Suddenly, you see it clearly and you leave something or someone.”

Florent experienced his departure with a certain anger, and added a very strong component of insecurity to the equation, as he recounted in the aforementioned book.

“She herself did not see herself as having the strength to try to go far, she does not see herself as capable, she believes that everything is shit and that nothing can be done to solve it.

It is difficult for me to assimilate that a person who has been able to climb with us has given up on it, but at the same time that is the charm of her,” said the guitarist.

In any case, there were other factors that May confessed to Llorente, such as distancing himself from the band's discourse on drugs ("it seemed very stupid to me, because it was so obvious, it was too noticeable! It's absurd to brag about that") or that That initially natural idea of ​​playing with your back turned “made me a slave to my own attitude, as if it were a trap.”

“We spent too much time partying and drinking a lot… I don't know, the fact is that she wasn't interested in the rock and roll life on the road.

She was more artistic and she wanted to do something really revolutionary in that sense,” J. told Israel Viana on

ABC

.

View this post on Instagram

A post shared by Los Planetas (@los_planetas)

Shortly after she left the group - although it was not yet officially known - the listeners of the Radio 3 program

Discogrande

voted her best bassist of the year, but she was already out of everything, and did not want to pick up the phone from the person in charge of the program. , Julio Ruiz.

It was a difficult time for Los Planetas, who flirted with dissolution until they resurfaced with

A Week in the Engine of a Bus.

May explained to Llorente that, when she saw the group presenting that third album on television, on

Radio 3 Concerts

, she did not like their sound or their image at all.

“Sometimes he calls me Juan (J.) to agree with him about many of the things he regrets, because deep down we think the same thing.

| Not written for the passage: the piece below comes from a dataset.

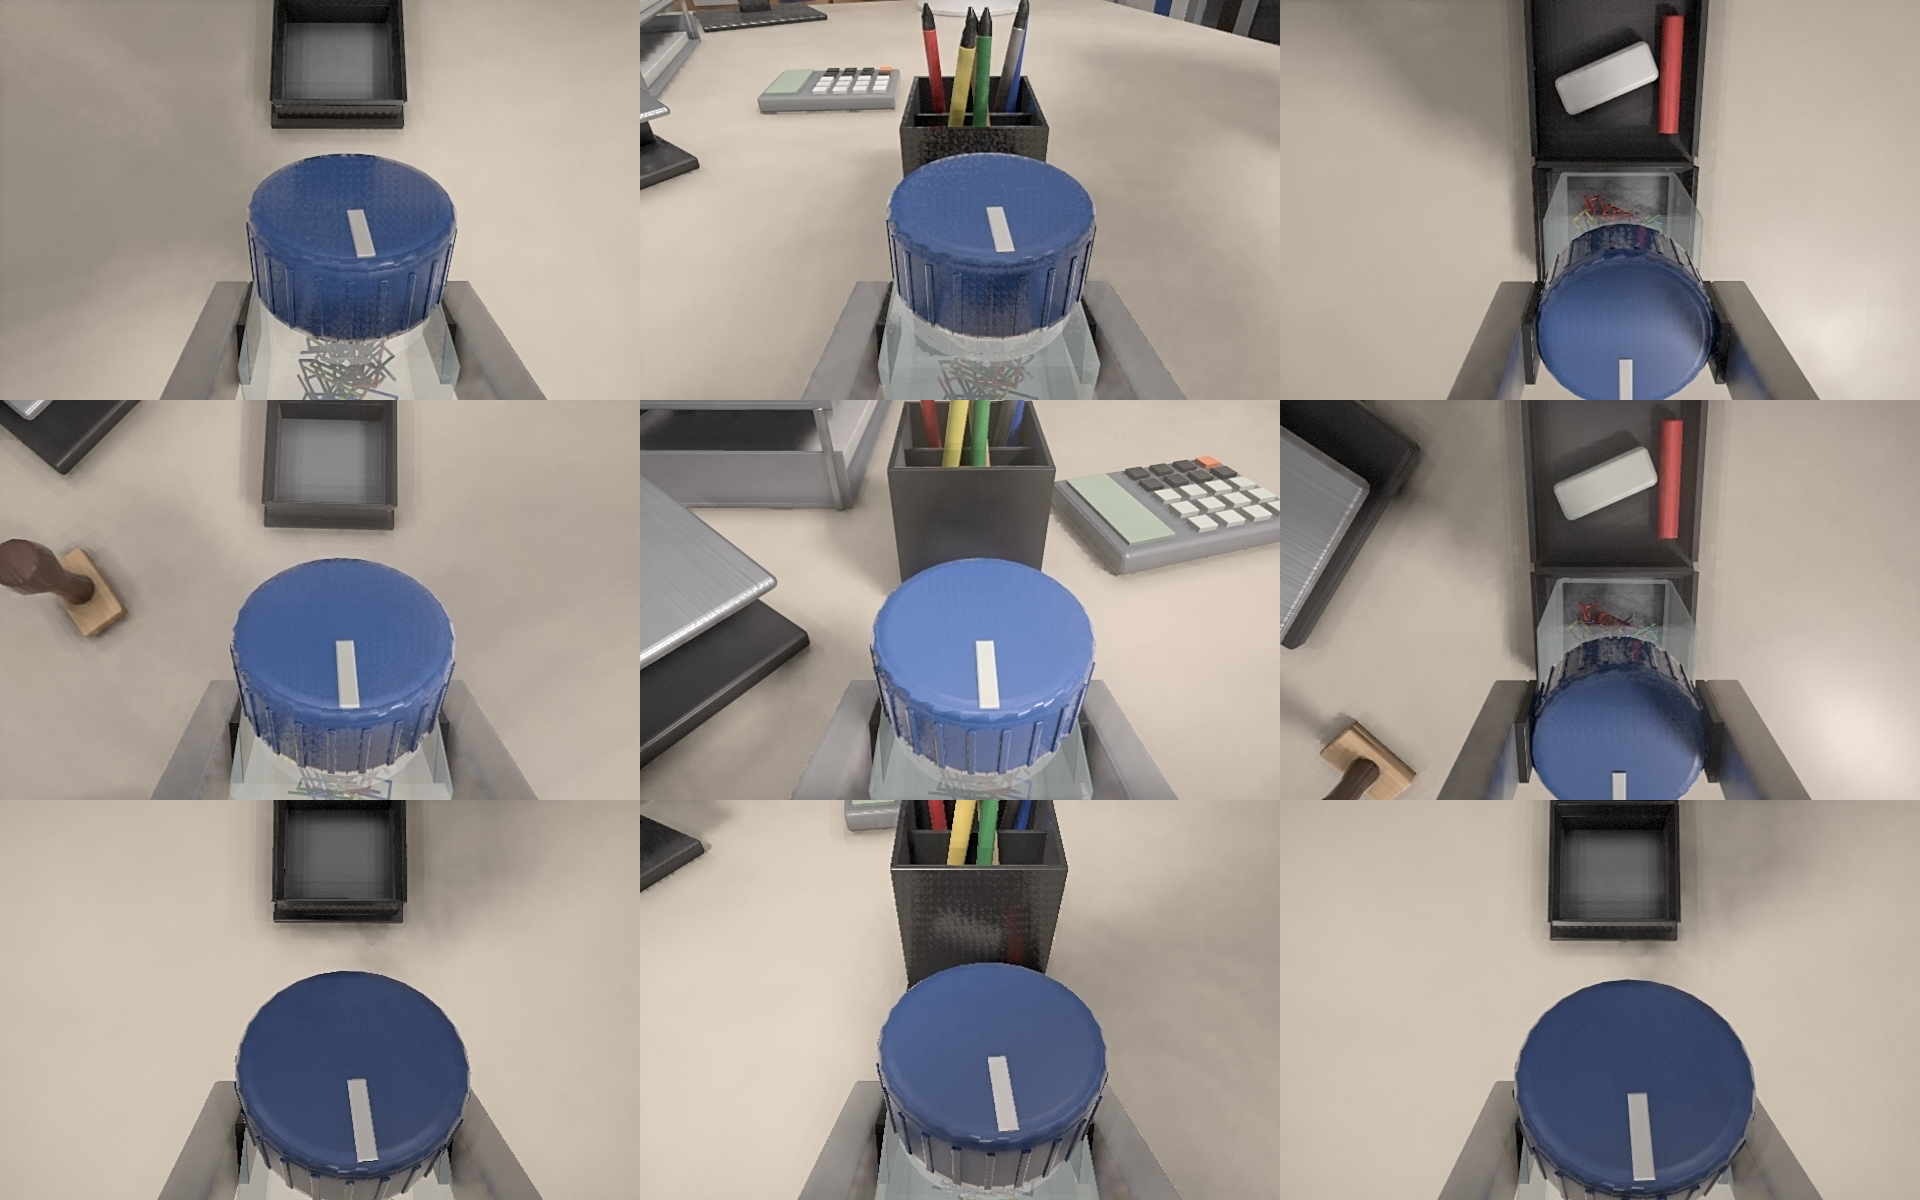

It's funny to remember that, at the beginning, when we set up the group, we talked about not giving interviews, about not selling ourselves, but in the end we always went one step further.

"I didn't want to give even one more."

consolation prize

“He won't talk to you.

She is not very fond of the press and she never gives interviews.

He doesn't want to know anything about Los Planetas,” J. told Israel Viana when he asked him about her in the

ABC

interview two years ago.

The writer of this, even knowing about it, tried to interview her for

S Moda

in various ways, but the response from the band's

management

was equally forceful: “It's going to be an impossible mission.”

Like the head graphic designer of Los Planetas, Javier Aramburu—with whom May was also closely related—her silence is not due so much to carving out an image of mystery as to her extreme shyness or other vital priorities.

Fernando Navarro, who says he based himself more on the songs of Los Planetas than on the real characters when devising the script for

Segundo Premio

, is also skeptical "with such a home-grown mythomania as that of Spanish

indie

."

For him, “it's a shame that people get an idea of ​​a person they don't know because of that idealization, but, on the other hand, I understand that it is an attractive idea, because we all fantasize about the myth of disappearance".

Regarding the expectation mentioned at the beginning that May return to the stage for this tour, we can venture that it does not seem likely... although you never know.

Los Planetas will be playing 'Super 8', starting in May, at the Galaxy Sound (Málaga), Warm Up (Murcia), Tomavistas (Madrid), Atlantic Fest (Vilagarcía de Arousa) and Vive Latino (Zaragoza) festivals.

There are more dates to be announced.